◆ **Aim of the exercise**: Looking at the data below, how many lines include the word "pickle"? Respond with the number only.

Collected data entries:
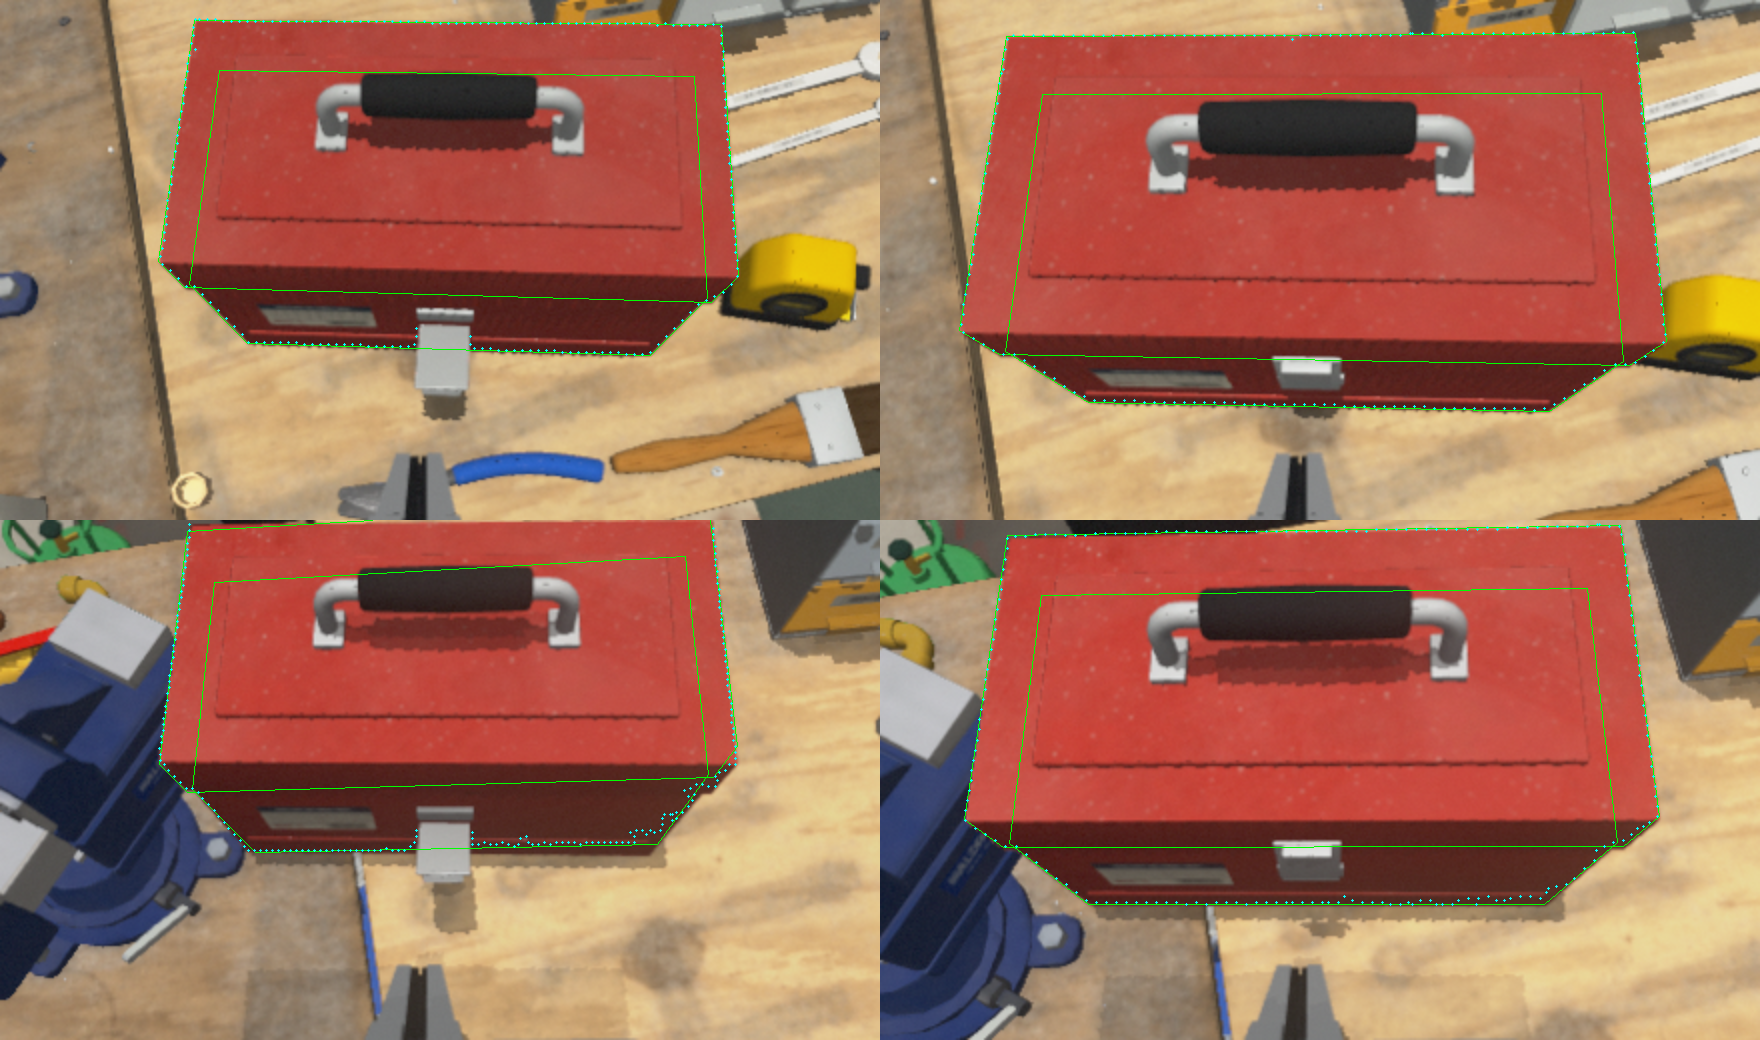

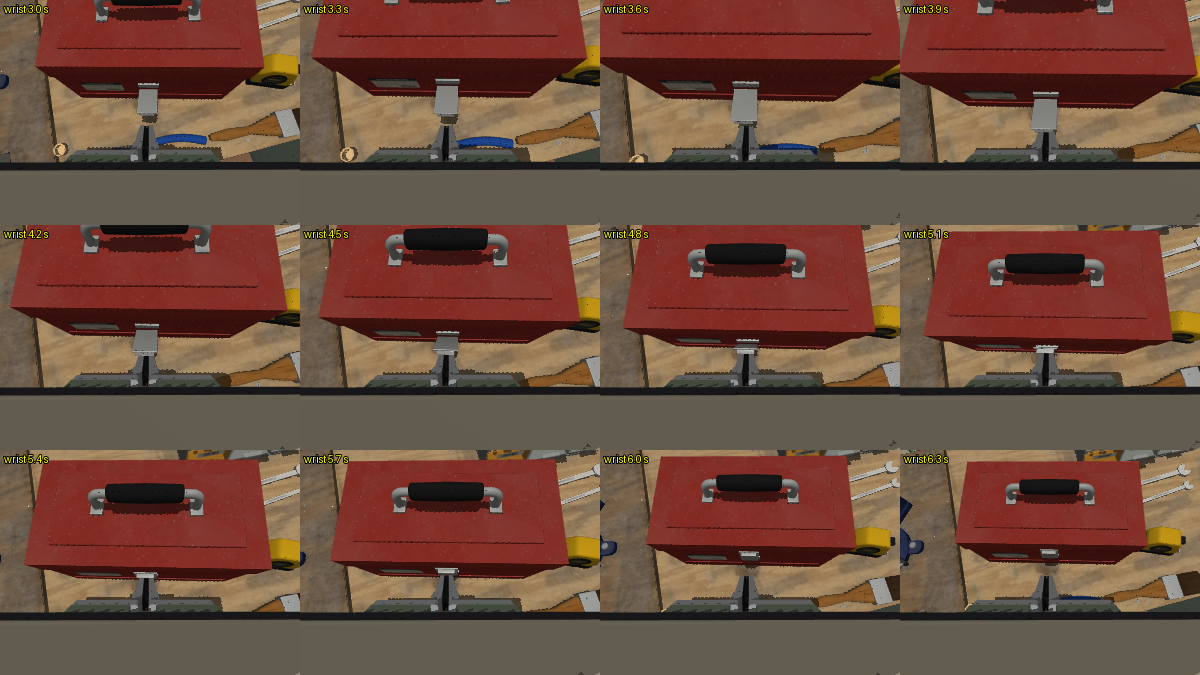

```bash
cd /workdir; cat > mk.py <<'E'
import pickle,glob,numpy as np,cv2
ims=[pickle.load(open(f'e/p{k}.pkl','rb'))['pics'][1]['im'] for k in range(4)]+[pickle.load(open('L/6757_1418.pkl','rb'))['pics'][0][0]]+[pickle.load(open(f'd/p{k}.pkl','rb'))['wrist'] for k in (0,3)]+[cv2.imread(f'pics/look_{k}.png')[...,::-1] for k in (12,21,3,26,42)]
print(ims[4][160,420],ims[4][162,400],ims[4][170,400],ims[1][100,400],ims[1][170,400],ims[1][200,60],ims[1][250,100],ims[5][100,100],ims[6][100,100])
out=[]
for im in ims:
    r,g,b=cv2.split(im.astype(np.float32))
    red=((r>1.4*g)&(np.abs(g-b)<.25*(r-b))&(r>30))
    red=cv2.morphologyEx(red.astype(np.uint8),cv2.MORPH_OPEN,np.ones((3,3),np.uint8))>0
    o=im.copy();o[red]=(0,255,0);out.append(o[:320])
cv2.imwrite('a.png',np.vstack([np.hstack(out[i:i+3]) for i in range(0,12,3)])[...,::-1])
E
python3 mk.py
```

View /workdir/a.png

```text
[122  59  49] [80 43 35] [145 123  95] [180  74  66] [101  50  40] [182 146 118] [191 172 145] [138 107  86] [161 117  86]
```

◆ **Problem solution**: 2